Yargıtay Kararı 15. Ceza Dairesi 2012/2455 E. 2014/333 K. 15.01.2014 T.

YARGITAY KARARI
DAİRE : 15. Ceza Dairesi
ESAS NO : 2012/2455
KARAR NO : 2014/333
KARAR TARİHİ : 15.01.2014

Tebliğname No : 11 – 2010/8052
MAHKEMESİ : Diyarbakır 2. Asliye Ceza Mahkemesi
TARİHİ : 21/04/2009
NUMARASI : 2008/135 (E) ve 2009/272 (K)
SUÇ : Dolandırıcılık

Dosya incelenerek gereği düşünüldü;
Sanık hakkında sahtecilik suçundan zamanaşımı sınırları içinde kamu davası açılması mümkün görülmüştür.
Dolandırıcılık suçunun oluşabilmesi için; Failin bir kimseyi, kandırabilecek nitelikte hileli davranışlarla hataya düşürüp, onun veya başkasının zararına, kendisine veya başkasına yarar sağlaması gerekmektedir. Hile nitelikli bir yalandır. Fail tarafından yapılan hileli davranış belli oranda ağır, yoğun ve ustaca olmalı, sergileniş açısından mağdurun inceleme olanağını ortadan kaldıracak nitelikte bir takım hareketler olmalıdır.Kullanılan hileli davranışlarla mağdur yanılgıya düşürülmeli ve bu yanıltma sonucu yalanlara inanan mağdur tarafından sanık veya bir başkasına haksız çıkar sağlanmalıdır.
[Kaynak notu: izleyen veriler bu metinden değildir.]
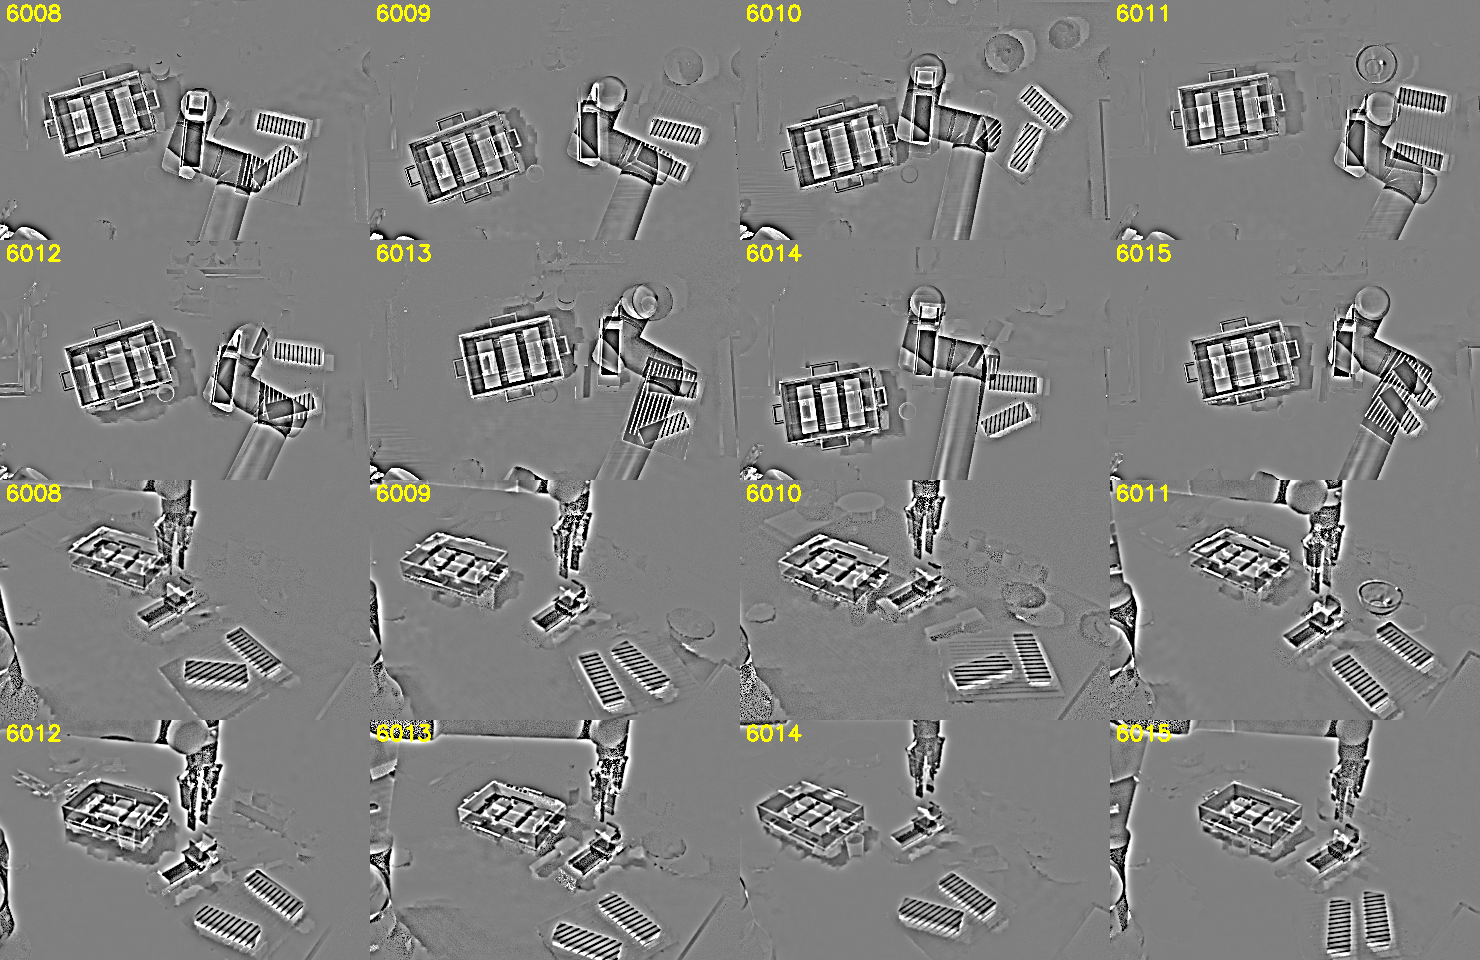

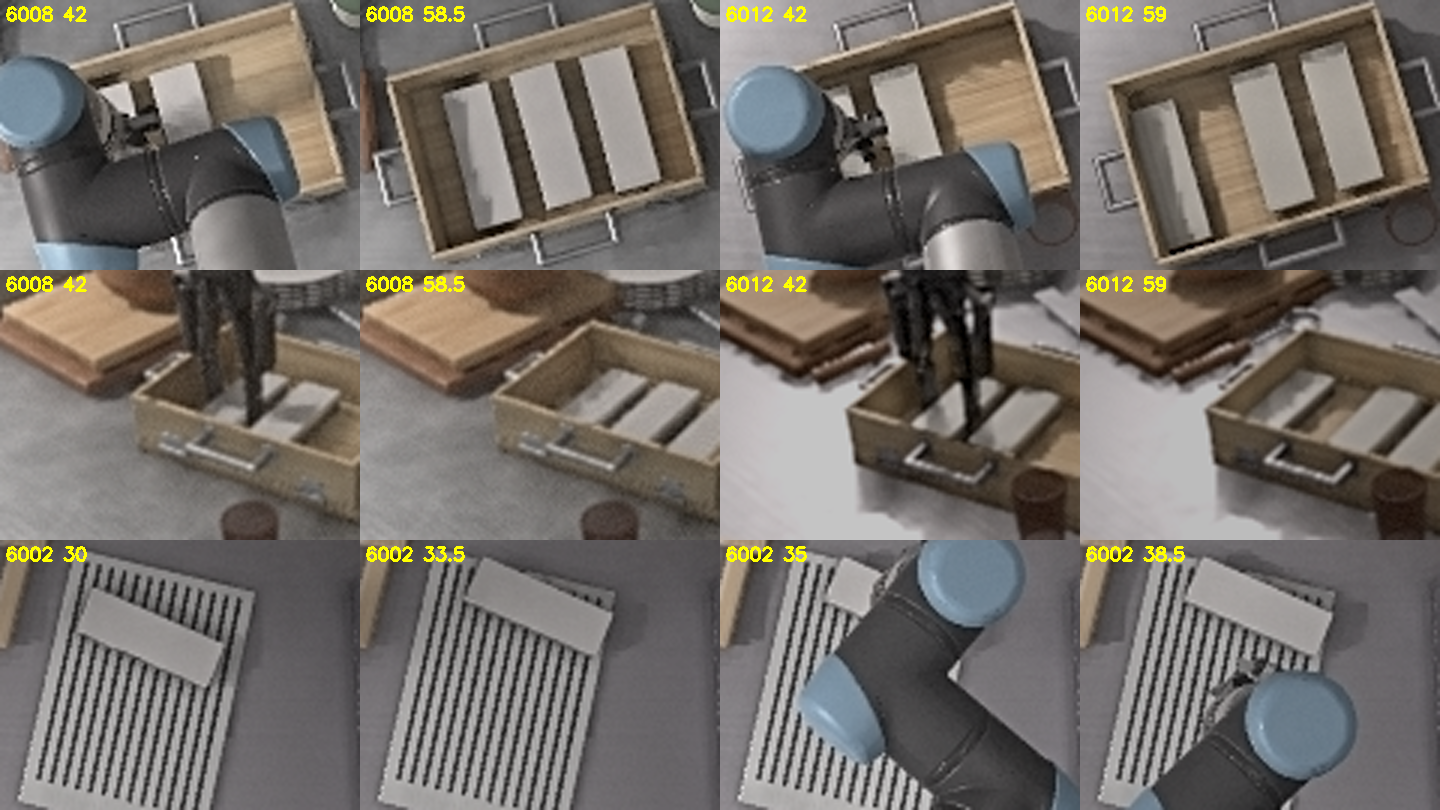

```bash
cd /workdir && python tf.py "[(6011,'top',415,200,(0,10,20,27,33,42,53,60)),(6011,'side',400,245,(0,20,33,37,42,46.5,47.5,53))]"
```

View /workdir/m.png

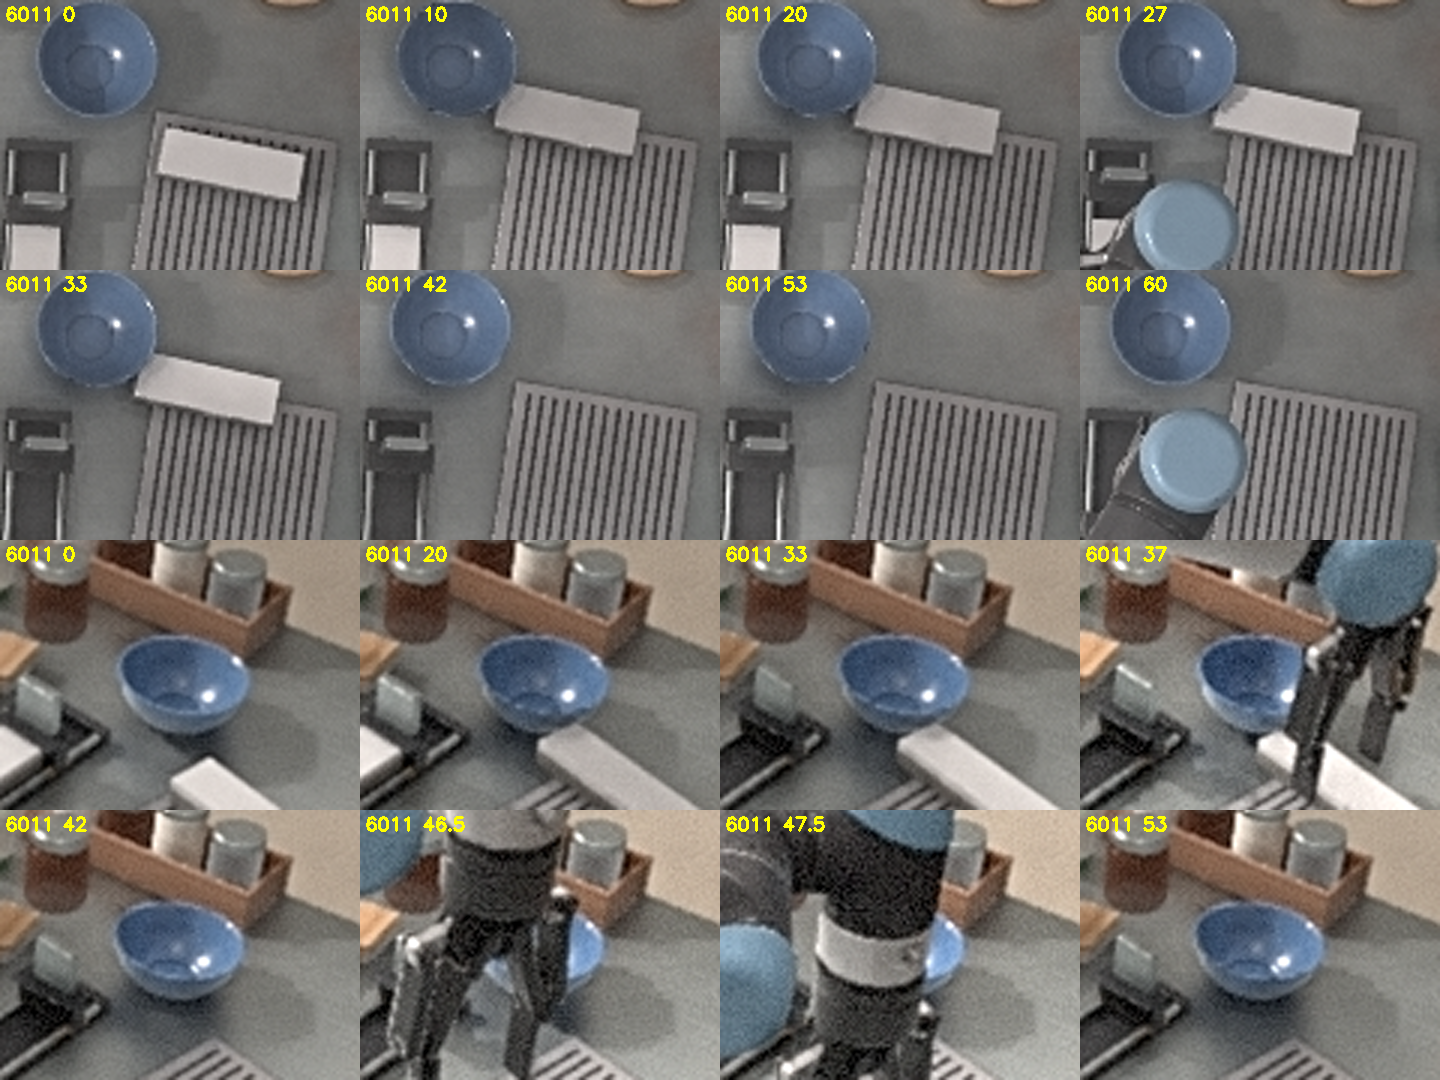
Hilenin kandırıcı nitelikte olup olmadığı olaysal olarak değerlendirilmeli, olayın özelliği, fiille olan ilişkisi, mağdurun durumu, kullanılmışsa gizlenen veya değiştirilen belgenin nitelikleri ayrı ayrı nazara alınmalıdır.
Sanığın evinin fayans işlerini yapımı ve fayans melzemelerini temin etmesi nedeniyle katılana 4000 TL borcu olduğu olduğu, uzun süre ödememesi sonucu katılanın yanında tanık M.. Y.. olduğu halde, sanığın bulunduğu petrol istasyonuna geldikleri, sanığın, kendisini Ş. K.. olarak tanıtmış olması nedeniyle tanık tarafından bu isimle hazırlanan senedi Şeyhmus Karakaş olarak imzalayarak katılana verdiği, isim farklılığı nedeniyle icra takibinin devam ettirilemediği olayda; suça konu sahte senedin katılana önceden doğmuş borç karşılığında verilmiş olduğu anlaşıldığından sanığın unsurları itibarı ile oluşmayan dolandırıcılık suçundan beraati yerine yazılı şekilde mahkumiyetine karar verilmesi,
Bozmayı gerektirmiş, sanığın temyiz itirazları bu nedenlerle yerinde görülmüş olduğundan, hükmün 5320 sayılı Kanun’un 8.maddesi uyarınca uygulanması gereken CMUK’nın 321.maddesi gereğince BOZULMASINA, 15.01.2014 tarihinde oybirliğiyle karar verildi.